Another riveting post. It reads a bit like a mystery story, as you and your docs tried to determine what was really going on in your body. It doesn’t come through in the writing, but it must have been very frustrating and anxiety-provoking, getting to the bottom of things only gradually after multiple tests and procedures.
Yes, the contradictory info was puzzling and put us in limbo, yet also put us in the position of making decisions about treatment. I suppose many cancer patients feel the same way. Thanks for commenting, Judy.
Thanks for sharing this, Norma. My heart hurts reading it, knowing how hard it must have been. I’m encouraged by your steadfast faith in the face of suffering and loss.
Thank you, Laura. The only loss I feel so far is my voice, but the possibility of loss – yes, that’s hard. The only way I can face it is because God is with me.
Thank you for sharing your journey with us, Norma. I have been reading along since your first post about this odyssey. Love the photos of you with family!
Thanks for reading along, Diane. Glad you enjoyed the photos. I would post more recent ones if I had them, but I’m the picture-taker in the family. Fortunately, our kids grab one now and then.

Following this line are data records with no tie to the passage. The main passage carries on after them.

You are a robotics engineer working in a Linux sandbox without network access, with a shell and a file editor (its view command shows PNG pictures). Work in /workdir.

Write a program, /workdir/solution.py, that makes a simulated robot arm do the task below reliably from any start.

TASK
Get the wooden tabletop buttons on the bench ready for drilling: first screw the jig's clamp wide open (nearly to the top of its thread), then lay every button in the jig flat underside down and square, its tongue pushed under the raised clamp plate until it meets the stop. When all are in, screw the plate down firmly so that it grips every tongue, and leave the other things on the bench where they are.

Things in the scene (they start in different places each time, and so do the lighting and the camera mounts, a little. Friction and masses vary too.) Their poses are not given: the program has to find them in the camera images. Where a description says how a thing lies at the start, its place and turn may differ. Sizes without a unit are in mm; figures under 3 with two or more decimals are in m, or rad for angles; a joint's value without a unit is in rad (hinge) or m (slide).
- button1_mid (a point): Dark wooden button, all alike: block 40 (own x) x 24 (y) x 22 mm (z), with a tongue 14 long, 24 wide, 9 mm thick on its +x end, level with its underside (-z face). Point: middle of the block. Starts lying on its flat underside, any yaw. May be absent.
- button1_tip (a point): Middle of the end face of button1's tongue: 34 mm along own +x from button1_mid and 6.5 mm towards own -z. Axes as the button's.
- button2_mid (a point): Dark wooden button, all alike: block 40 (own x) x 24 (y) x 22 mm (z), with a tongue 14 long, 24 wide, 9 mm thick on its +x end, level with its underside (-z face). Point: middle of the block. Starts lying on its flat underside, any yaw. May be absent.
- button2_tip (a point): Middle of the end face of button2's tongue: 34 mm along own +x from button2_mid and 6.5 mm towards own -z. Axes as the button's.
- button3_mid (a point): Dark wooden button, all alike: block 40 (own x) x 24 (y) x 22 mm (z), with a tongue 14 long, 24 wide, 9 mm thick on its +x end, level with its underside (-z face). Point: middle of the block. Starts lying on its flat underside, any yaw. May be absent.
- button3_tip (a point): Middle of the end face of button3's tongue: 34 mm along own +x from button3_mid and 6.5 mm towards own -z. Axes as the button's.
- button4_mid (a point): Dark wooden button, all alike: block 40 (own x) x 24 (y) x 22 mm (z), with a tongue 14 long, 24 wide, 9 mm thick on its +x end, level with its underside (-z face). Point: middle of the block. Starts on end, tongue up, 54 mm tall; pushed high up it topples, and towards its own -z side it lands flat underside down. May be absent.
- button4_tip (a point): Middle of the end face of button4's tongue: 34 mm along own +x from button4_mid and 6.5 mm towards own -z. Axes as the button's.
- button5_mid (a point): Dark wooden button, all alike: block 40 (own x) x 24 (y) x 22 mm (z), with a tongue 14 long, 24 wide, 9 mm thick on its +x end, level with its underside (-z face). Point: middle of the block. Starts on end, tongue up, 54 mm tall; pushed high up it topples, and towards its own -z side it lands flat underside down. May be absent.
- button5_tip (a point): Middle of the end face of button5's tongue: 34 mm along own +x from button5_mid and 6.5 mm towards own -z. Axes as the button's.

Really appreciate your comments — and the photo with the family. It brings everything so much closer.
Your reading and commenting means a lot to me, Carolyn. I appreciate your encouragement.
Norma, Praise the Lord for your strength and belief in Our God, the Great Physician. How are you doing these days? We have prayed at Bible Study-and I think of you often throughout the day as I go about my day. Love to a Very wonderful Sister in Christ. It has been now adults and all their children and your grandchildren.
Your prayers – and the prayers of your Bible study members – are invaluable to me, Susan! Please give them a huge hug and thank you from me. May God bless you for lifting my spirits.